It’s 9:33 a.m. now, according to my computer, which is still (in that metaphysical way that sometimes things are two places at once) in Maryland. I, on the other hand, am somewhere over the Midwest. Ish. Thinking back, I think this may be the first time I have flown on my own since I was about eleven and the flight attendants had to sort of babysit me. It’s kind of weird only managing my own stuff through security and not having someone to leave my suitcase with while I go for a snack.
It’s been a semi-uneventful morning. Which is to say that I did, in fact, walk into the men’s bathroom. But only once. But there was no one there, so I wasn’t horrifically embarrassed. And the urinals quickly apprised me of my mistake. (Although, I admit, my first thought was, “Why are there urinals in the women’s restroom? That’s a pretty shoddy update of an old building layout, if I do say so myself.”) Also, my daughter did throw up the bacon I so thoughtfully offered her for breakfast. But she waited until I was long gone and my hubby and the kids were almost home from dropping me off at the airport. So I didn’t have to deal with it.*
I finished reskimming Robin McKinley’s Beauty, a feat I have resisted for years as I worked on my own version of the tale. I am both dismayed and relieved: dismayed to find a number of things that feel eerily similar, relieved to find that my story explores some completely different avenues that I think will be intriguing and satisfying to many a fan of both McKinley’s version and the “original.”**
I have only thought of three things so far that I should have done while I was on the ground with internet access. Fortunately two will wait and the third does not require the internet. It’s the third item, however, that has driven me to my current level of procrastination and also given me flashbacks of all those college papers I spewed out at the last second possible.
Somehow I managed to miss the fact that I was supposed to bring a 3–5-page*** synopsis of my novel to one of my master classes tomorrow. Oops. So now I get to write it while I’m in the air over amber waves of grain or whatever else is down there. I actually wish I did have the internet for this. Then I could obsessively look up what I need to write in a synopsis. Or at least find out if it should be double or single spaced (hello, college flashback!). Funny how I took a conference class on this last fall and thought, “Cakewalk.” And now here I am thinking, “Only if the cakes are made out of chum and the players are sharks.” I wonder what kind of music would be playing for that cakewalk? I bet my husband can think of something appropriate.
It is now 9:52, metaphysically speaking. It is also, sort of, 8:52 and 7:52. Whatever the time, I’m headed back to the grind.
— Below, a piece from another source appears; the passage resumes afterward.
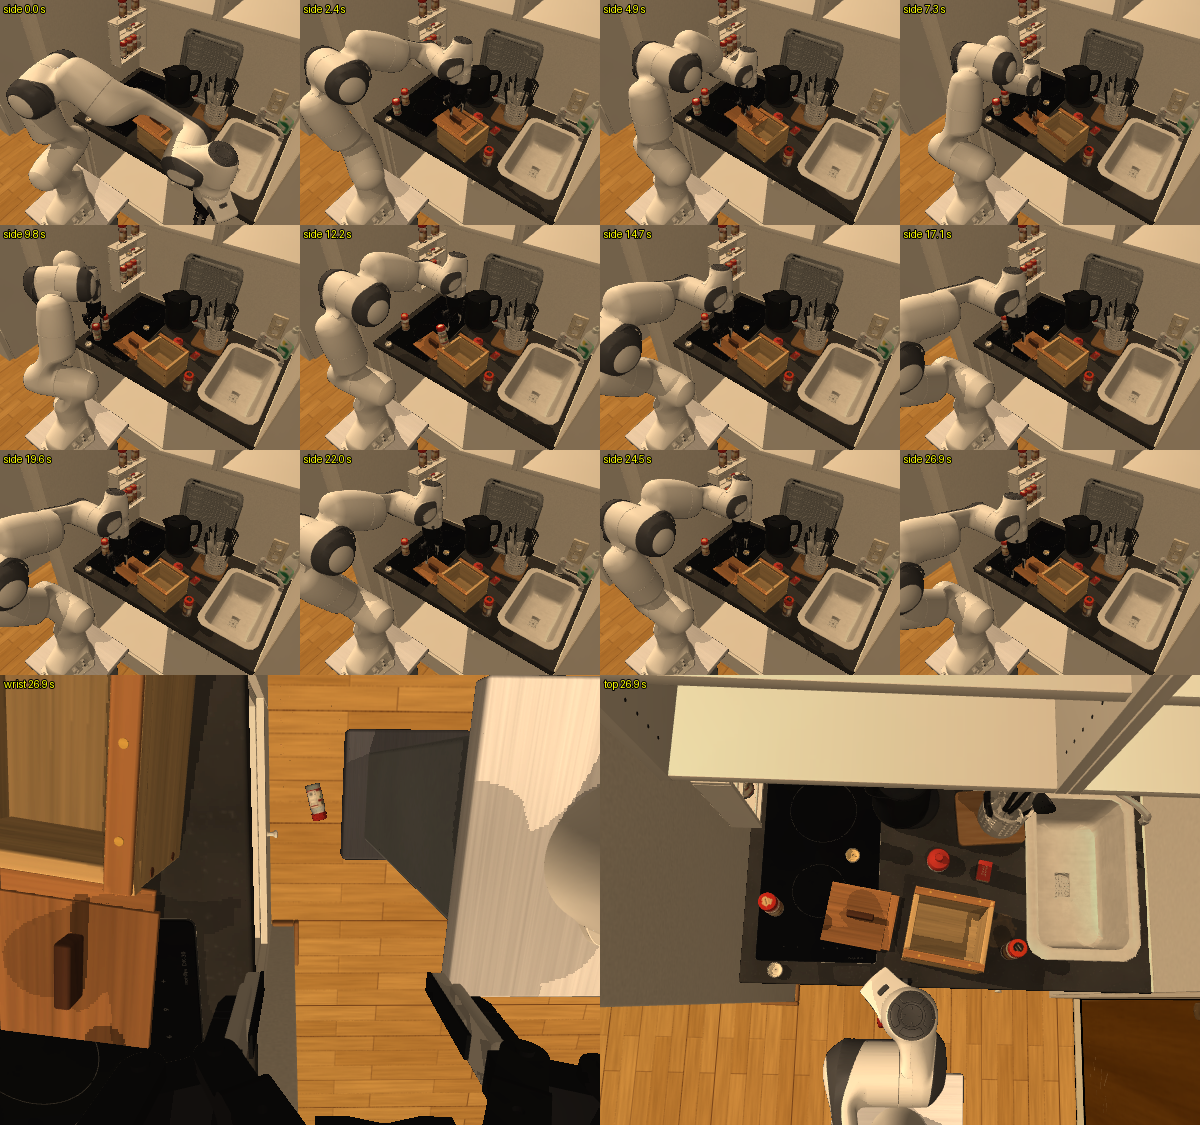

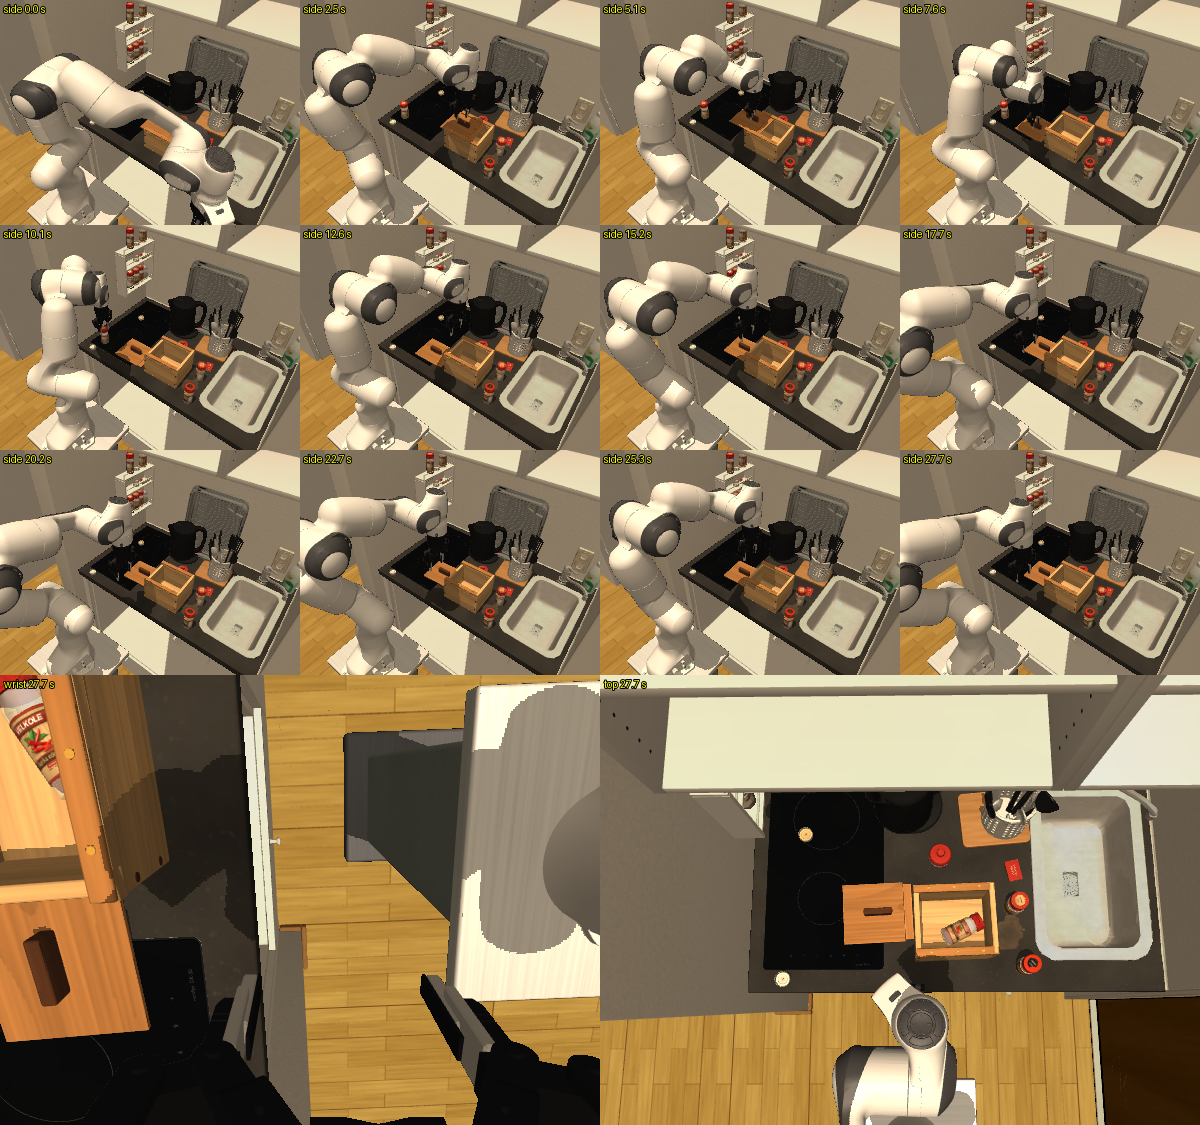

Whew. It is now 11 a.m. (unless you are a cat in a box). I have just completed a first draft of the synopsis. It is four pages, and it is dry. Brittle dry. Desert dry. Tumbleweeds-have-just-rolled-across-it dry. Is it supposed to be this dry? I don’t know. I am looking forward to asking the Googoracle later. Also, I am nearly certain now that it should be double spaced. That means I’m looking at cutting out half of what I have just written. Sigh. It’s 11:03, and I’m off to work again.
11:22. Only now much closer to 9:22. And not much closer to the correct number of pages. Chopping is hard. I’m down by half a page now (single spaced). Two-ish more to go. And it’s time to turn off the compy. Good-bye, compy!
7:16 p.m./9:16 p.m. My brain is mush. As evidenced by the fact that at first I subtracted two hours from my computer’s time (9:16) and ended up with 6:16.
* The hubby should probably be nominated as some sort of saint for all the barf he’s cleaned up since we got married--not just because he cleaned it up, but because he’s so often cleaned it up so I didn’t have to. That's some serious love.
** I say “original” loosely since that’s not really a cut-and-dry topic.
*** Oh how I long for my Chicago manual right now! What would Chicago say about such a cumbersome hyphenated word? It’s an adjective, it has an en dash already in it, but then it needs a hyphen because it’s an adjective! Do I hyphenate? Use another en dash? Heck, why not proceed to a full-on em dash? Actually, I feel fairly confident that the correct option in this case is to reword. But I liked the conundrum so much that I’m keeping it. Even though the current hyphenation is most definitely incorrect.